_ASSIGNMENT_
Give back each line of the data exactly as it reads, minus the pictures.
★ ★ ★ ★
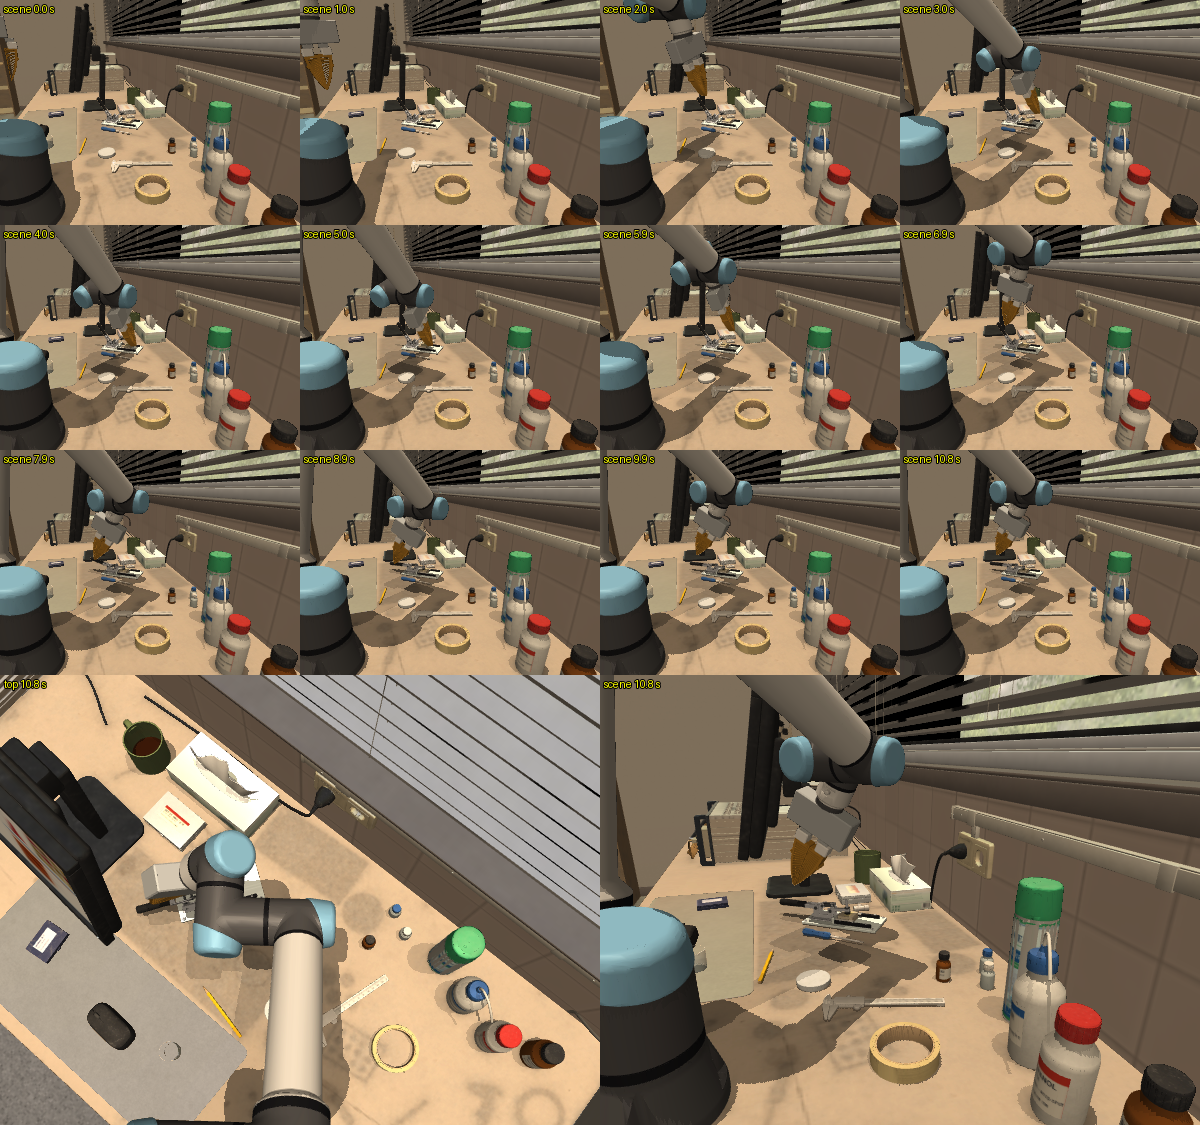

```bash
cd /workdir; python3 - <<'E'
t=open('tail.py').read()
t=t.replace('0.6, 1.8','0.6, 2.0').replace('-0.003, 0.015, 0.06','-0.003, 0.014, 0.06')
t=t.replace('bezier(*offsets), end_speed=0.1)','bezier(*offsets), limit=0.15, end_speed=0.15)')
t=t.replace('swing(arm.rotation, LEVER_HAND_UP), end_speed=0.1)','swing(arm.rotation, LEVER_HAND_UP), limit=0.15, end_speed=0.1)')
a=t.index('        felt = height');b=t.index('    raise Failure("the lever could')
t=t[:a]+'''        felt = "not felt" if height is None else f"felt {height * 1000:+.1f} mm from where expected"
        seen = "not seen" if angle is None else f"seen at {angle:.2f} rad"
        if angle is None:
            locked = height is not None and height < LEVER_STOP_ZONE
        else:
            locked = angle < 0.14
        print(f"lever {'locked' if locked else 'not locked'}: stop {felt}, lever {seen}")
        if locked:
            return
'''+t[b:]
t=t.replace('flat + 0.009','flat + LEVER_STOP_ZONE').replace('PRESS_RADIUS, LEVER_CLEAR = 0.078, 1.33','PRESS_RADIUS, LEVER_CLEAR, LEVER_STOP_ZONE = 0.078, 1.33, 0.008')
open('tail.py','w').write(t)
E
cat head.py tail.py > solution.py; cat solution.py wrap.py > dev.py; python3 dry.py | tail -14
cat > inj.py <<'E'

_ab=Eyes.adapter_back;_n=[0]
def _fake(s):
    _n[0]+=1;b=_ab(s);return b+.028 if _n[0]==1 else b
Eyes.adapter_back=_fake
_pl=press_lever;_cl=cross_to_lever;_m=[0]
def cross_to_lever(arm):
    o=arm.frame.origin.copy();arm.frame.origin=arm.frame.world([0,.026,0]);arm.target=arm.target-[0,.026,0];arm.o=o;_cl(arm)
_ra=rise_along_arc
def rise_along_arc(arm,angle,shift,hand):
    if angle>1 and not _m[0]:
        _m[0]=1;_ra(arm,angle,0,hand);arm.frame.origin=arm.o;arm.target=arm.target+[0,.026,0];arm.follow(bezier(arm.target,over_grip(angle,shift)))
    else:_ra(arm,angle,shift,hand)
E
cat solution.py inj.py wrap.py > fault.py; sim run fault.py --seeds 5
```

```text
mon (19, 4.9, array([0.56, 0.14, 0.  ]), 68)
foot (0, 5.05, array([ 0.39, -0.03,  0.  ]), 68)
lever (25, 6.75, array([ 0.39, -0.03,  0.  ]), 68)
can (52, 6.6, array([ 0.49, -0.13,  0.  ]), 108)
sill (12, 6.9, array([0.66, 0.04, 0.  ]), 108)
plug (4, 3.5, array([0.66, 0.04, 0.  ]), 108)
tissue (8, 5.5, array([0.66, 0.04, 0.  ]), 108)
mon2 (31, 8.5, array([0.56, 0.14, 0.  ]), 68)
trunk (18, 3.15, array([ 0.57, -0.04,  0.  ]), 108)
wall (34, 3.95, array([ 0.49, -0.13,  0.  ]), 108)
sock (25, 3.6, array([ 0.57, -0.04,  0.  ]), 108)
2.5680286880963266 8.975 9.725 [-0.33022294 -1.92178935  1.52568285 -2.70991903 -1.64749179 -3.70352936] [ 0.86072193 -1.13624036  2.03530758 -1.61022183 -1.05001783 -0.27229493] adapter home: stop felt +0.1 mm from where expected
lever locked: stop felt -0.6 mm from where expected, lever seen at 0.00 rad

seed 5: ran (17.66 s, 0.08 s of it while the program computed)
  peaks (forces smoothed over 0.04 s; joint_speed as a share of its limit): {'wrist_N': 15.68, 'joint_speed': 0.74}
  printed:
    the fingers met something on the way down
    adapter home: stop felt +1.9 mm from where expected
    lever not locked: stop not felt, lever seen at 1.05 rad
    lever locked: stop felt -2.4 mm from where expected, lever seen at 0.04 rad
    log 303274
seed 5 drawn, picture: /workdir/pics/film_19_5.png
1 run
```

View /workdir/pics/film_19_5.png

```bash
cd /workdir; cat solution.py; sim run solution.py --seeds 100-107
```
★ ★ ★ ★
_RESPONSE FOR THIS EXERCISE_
```bash
cd /workdir; python3 - <<'E'
t=open('tail.py').read()
t=t.replace('0.6, 1.8','0.6, 2.0').replace('-0.003, 0.015, 0.06','-0.003, 0.014, 0.06')
t=t.replace('bezier(*offsets), end_speed=0.1)','bezier(*offsets), limit=0.15, end_speed=0.15)')
t=t.replace('swing(arm.rotation, LEVER_HAND_UP), end_speed=0.1)','swing(arm.rotation, LEVER_HAND_UP), limit=0.15, end_speed=0.1)')
a=t.index('        felt = height');b=t.index('    raise Failure("the lever could')
t=t[:a]+'''        felt = "not felt" if height is None else f"felt {height * 1000:+.1f} mm from where expected"
        seen = "not seen" if angle is None else f"seen at {angle:.2f} rad"
        if angle is None:
            locked = height is not None and height < LEVER_STOP_ZONE
        else:
            locked = angle < 0.14
        print(f"lever {'locked' if locked else 'not locked'}: stop {felt}, lever {seen}")
        if locked:
            return
'''+t[b:]
t=t.replace('flat + 0.009','flat + LEVER_STOP_ZONE').replace('PRESS_RADIUS, LEVER_CLEAR = 0.078, 1.33','PRESS_RADIUS, LEVER_CLEAR, LEVER_STOP_ZONE = 0.078, 1.33, 0.008')
open('tail.py','w').write(t)
E
cat head.py tail.py > solution.py; cat solution.py wrap.py > dev.py; python3 dry.py | tail -14
cat > inj.py <<'E'

_ab=Eyes.adapter_back;_n=[0]
def _fake(s):
    _n[0]+=1;b=_ab(s);return b+.028 if _n[0]==1 else b
Eyes.adapter_back=_fake
_pl=press_lever;_cl=cross_to_lever;_m=[0]
def cross_to_lever(arm):
    o=arm.frame.origin.copy();arm.frame.origin=arm.frame.world([0,.026,0]);arm.target=arm.target-[0,.026,0];arm.o=o;_cl(arm)
_ra=rise_along_arc
def rise_along_arc(arm,angle,shift,hand):
    if angle>1 and not _m[0]:
        _m[0]=1;_ra(arm,angle,0,hand);arm.frame.origin=arm.o;arm.target=arm.target+[0,.026,0];arm.follow(bezier(arm.target,over_grip(angle,shift)))
    else:_ra(arm,angle,shift,hand)
E
cat solution.py inj.py wrap.py > fault.py; sim run fault.py --seeds 5
```

```text
mon (19, 4.9, array([0.56, 0.14, 0.  ]), 68)
foot (0, 5.05, array([ 0.39, -0.03,  0.  ]), 68)
lever (25, 6.75, array([ 0.39, -0.03,  0.  ]), 68)
can (52, 6.6, array([ 0.49, -0.13,  0.  ]), 108)
sill (12, 6.9, array([0.66, 0.04, 0.  ]), 108)
plug (4, 3.5, array([0.66, 0.04, 0.  ]), 108)
tissue (8, 5.5, array([0.66, 0.04, 0.  ]), 108)
mon2 (31, 8.5, array([0.56, 0.14, 0.  ]), 68)
trunk (18, 3.15, array([ 0.57, -0.04,  0.  ]), 108)
wall (34, 3.95, array([ 0.49, -0.13,  0.  ]), 108)
sock (25, 3.6, array([ 0.57, -0.04,  0.  ]), 108)
2.5680286880963266 8.975 9.725 [-0.33022294 -1.92178935  1.52568285 -2.70991903 -1.64749179 -3.70352936] [ 0.86072193 -1.13624036  2.03530758 -1.61022183 -1.05001783 -0.27229493] adapter home: stop felt +0.1 mm from where expected
lever locked: stop felt -0.6 mm from where expected, lever seen at 0.00 rad

seed 5: ran (17.66 s, 0.08 s of it while the program computed)
  peaks (forces smoothed over 0.04 s; joint_speed as a share of its limit): {'wrist_N': 15.68, 'joint_speed': 0.74}
  printed:
    the fingers met something on the way down
    adapter home: stop felt +1.9 mm from where expected
    lever not locked: stop not felt, lever seen at 1.05 rad
    lever locked: stop felt -2.4 mm from where expected, lever seen at 0.04 rad
    log 303274
seed 5 drawn, picture: /workdir/pics/film_19_5.png
1 run
```

View /workdir/pics/film_19_5.png

```bash
cd /workdir; cat solution.py; sim run solution.py --seeds 100-107
```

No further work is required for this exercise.